Hay dos leyendas que
se han transmitido generación tras generación entre los habitantes del
monasterio.
Una primera que se
contaba en las familias el día que tocaba comer puchero de garbanzos con
albondigón. Hacía mención a un tiempo en que los frailes morían con frecuencia
y de forma repentina, habitualmente tras las comidas de puchero de garbanzos
con albondigón, que es como una albóndiga enorme que se añadía al puchero y se
comía junto a la carne y demás ingredientes tras el caldo con los garbanzos.

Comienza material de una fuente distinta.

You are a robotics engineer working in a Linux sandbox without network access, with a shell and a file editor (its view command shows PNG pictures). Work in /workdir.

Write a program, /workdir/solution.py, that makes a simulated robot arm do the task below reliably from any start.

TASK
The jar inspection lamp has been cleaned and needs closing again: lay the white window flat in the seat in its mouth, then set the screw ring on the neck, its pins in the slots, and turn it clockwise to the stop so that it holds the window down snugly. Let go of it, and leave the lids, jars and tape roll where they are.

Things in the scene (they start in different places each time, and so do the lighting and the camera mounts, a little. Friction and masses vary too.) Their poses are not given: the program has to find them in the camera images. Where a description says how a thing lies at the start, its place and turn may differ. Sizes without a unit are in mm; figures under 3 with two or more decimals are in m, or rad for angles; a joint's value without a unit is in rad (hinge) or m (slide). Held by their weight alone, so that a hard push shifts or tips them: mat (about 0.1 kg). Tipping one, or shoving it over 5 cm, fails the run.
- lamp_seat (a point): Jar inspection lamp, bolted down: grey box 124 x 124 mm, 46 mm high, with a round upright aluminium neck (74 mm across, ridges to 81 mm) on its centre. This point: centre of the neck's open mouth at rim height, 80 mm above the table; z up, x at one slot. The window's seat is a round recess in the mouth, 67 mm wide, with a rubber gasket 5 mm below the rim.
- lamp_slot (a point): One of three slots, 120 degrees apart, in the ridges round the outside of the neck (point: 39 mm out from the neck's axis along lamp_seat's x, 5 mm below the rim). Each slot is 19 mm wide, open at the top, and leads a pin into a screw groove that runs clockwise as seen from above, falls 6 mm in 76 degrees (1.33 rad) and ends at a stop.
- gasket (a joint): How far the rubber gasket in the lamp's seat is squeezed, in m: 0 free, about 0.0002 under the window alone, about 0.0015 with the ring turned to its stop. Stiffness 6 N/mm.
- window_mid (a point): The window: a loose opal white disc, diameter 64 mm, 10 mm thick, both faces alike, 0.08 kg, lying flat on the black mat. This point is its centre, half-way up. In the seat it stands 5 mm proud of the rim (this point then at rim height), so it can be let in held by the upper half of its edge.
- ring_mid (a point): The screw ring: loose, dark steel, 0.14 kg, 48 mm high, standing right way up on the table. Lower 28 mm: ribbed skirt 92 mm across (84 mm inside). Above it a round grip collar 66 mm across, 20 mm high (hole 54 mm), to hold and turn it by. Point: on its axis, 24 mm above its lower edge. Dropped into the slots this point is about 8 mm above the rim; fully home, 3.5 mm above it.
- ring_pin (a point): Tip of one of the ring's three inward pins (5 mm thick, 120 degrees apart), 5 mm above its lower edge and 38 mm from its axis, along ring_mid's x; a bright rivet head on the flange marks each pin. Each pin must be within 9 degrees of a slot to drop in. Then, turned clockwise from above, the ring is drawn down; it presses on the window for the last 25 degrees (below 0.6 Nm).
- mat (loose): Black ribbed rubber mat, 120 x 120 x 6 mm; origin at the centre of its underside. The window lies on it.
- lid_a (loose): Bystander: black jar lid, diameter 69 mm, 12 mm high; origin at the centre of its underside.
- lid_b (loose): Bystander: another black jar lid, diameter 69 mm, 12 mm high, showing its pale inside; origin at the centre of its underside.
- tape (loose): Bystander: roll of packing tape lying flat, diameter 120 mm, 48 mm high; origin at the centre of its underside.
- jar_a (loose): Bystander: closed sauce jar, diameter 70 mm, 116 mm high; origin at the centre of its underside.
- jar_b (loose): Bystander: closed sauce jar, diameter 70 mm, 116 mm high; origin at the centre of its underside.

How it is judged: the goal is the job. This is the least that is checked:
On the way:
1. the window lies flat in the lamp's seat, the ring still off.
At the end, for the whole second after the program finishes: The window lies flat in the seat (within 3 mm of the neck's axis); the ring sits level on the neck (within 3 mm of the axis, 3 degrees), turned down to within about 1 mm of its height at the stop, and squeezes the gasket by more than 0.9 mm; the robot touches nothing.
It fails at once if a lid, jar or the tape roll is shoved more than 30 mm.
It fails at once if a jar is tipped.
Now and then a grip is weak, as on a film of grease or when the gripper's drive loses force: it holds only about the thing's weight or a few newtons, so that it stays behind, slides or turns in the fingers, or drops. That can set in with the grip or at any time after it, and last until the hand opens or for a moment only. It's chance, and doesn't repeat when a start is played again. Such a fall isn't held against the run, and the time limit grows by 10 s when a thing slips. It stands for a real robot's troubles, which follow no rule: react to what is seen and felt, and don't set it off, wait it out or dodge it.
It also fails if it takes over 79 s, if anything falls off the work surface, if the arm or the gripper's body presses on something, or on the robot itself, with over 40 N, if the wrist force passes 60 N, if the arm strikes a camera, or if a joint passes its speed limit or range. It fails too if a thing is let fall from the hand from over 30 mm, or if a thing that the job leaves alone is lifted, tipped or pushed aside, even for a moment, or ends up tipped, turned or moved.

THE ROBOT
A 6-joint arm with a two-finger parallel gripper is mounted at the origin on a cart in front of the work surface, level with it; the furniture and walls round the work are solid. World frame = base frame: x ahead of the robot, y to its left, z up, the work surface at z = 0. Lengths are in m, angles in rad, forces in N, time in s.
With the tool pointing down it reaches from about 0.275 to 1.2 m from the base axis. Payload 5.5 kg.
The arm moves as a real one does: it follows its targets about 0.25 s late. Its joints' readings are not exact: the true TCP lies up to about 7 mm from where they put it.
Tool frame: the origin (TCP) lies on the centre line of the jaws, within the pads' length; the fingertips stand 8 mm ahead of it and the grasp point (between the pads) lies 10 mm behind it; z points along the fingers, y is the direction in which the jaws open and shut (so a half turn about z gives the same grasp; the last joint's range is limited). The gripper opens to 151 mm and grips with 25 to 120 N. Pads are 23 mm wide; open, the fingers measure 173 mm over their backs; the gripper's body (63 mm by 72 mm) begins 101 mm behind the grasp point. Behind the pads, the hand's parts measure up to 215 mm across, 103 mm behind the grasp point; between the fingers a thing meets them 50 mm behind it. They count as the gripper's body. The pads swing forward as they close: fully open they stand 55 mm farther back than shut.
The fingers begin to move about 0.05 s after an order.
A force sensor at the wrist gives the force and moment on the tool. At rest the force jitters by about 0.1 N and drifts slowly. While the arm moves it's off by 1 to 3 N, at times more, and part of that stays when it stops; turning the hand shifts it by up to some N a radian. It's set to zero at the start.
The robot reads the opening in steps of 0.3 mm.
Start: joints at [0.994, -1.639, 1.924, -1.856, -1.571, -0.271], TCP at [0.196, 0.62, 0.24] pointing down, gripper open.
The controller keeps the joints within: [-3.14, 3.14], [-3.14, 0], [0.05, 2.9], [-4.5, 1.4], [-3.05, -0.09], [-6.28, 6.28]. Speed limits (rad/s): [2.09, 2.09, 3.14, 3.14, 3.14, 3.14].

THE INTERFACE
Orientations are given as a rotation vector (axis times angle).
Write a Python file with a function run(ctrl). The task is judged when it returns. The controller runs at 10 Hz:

Comida que seguramente era un lujo en la época y tradicional hoy en día todavía
en los pueblos de Sierra Mágina.
No eran pocos los
que relacionaban las muertes con la presencia del albondigón, lo que llevaba a
los frailes a recriminar a los hermanos de las cocinas esa coincidencia,
recelando del manjar. Pero como era un ingrediente muy apreciado, contaban que
cuando el padre fraile jefe de la cocina estaba cocinando cocido de garbanzos,
manifestaba en voz alta:
-
No sé si poner albondigón al cocido.
A lo que contestaba el fraile ayudante, muy jovencito, de la
cocina:
-
¡Padre, que siga el albondigón y caiga quien
caiga!
La segunda leyenda
nos la contaban a la luz de la lumbre, en las noches de invierno, y se refería
a un fraile que cometía muchas tropelías en el convento, no cumpliendo las
obligaciones religiosas de las oraciones, esquivando sus trabajos en el campo,
rompiendo con frecuencia las reglas de la Orden, por lo que era castigado cada vez de forma más severa. Hasta que en una
ocasión lo sorprendieron manteniendo relaciones con una criada, lo que el
castigo ya supuso penitencias extremas, reclusión, ayunos prolongados, y como
no escarmentaba, fue expedientado y mandado a prisión fuera del convento
durante varios años.
Cuando volvió al
convento el fraile se vengó de varios de
los frailes de las formas más variadas, incluso fue acusado de sospechoso de la
muerte de alguno, por lo que al morir fue castigado por Dios a vagar
eternamente por el valle del monasterio arrastrando unas cadenas y con una
cencerrilla colgada del cuello, para que fuese advertido por las gentes y así
huyesen de él, como un leproso.
Y en las noches
oscuras, de lluvias y relámpagos, y, asomados a la calle desde el portal, te
decían:
-
¿Oyes cómo suena una cencerrilla por el Cerrillo
de San Marcos?
-
No oigo nada –respondía uno, muerto de miedo.
-
¿Seguro que no la oyes? ¡Pero si se escucha
perfectamente como baja el tintineo por la cuesta del Cerrillo! –insistían.
Los relámpagos
iluminaban la noche, cuando apenas los candiles de aceite y las llamas de la
lumbre eran las únicas luces de las casas y los truenos inmediatamente parecían
romper las entrañas del valle, ahogándonos a los niños en la visión dramática y
compasiva, al mismo tiempo, de aquel fraile errante por los campos, que
imaginábamos arrastrando las cadenas entre el hábito negro embarrado y la
cencerrilla al cuello. Os puedo asegurar que lo escuchábamos, porque al mismo
tiempo podría sonar el cencerro de cualquier cabra u oveja al moverse en los corrales, lo que llenaba de veracidad la
leyenda.
Es probable que las
dos respondan a una sola y estén fundamentadas en el conflicto del fraile
rebelde Alonso Pérez de Alarcón en el siglo XVII y que uno de sus pecados
habría sido enamorarse de una moza de la servidumbre, con la que terminó
errando por los montes, escondido en las cuevas de la zona, como la cueva del
Puerto, y que volvió al convento una vez murió la amada, pasando el resto de su
vida oculto de la persecución de la Inquisición por sus frailes hermanos,
trabajando hasta su muerte como un gañán del convento. También, tal vez, se
hayan inventado algunas partes de la leyenda, metiendo al fraile perseguido en
las cocinas como servidumbre y desde ahí se vengaba de alguno de los frailes
que le hubiese denunciado o maltratado. ¡Qué sé yo! Pero ya sabéis que muchas
veces las leyendas se asientan en algunos aspectos en partes veraces de la
historia y el recuerdo de las gentes, que se van adaptando a las necesidades de
las mismas.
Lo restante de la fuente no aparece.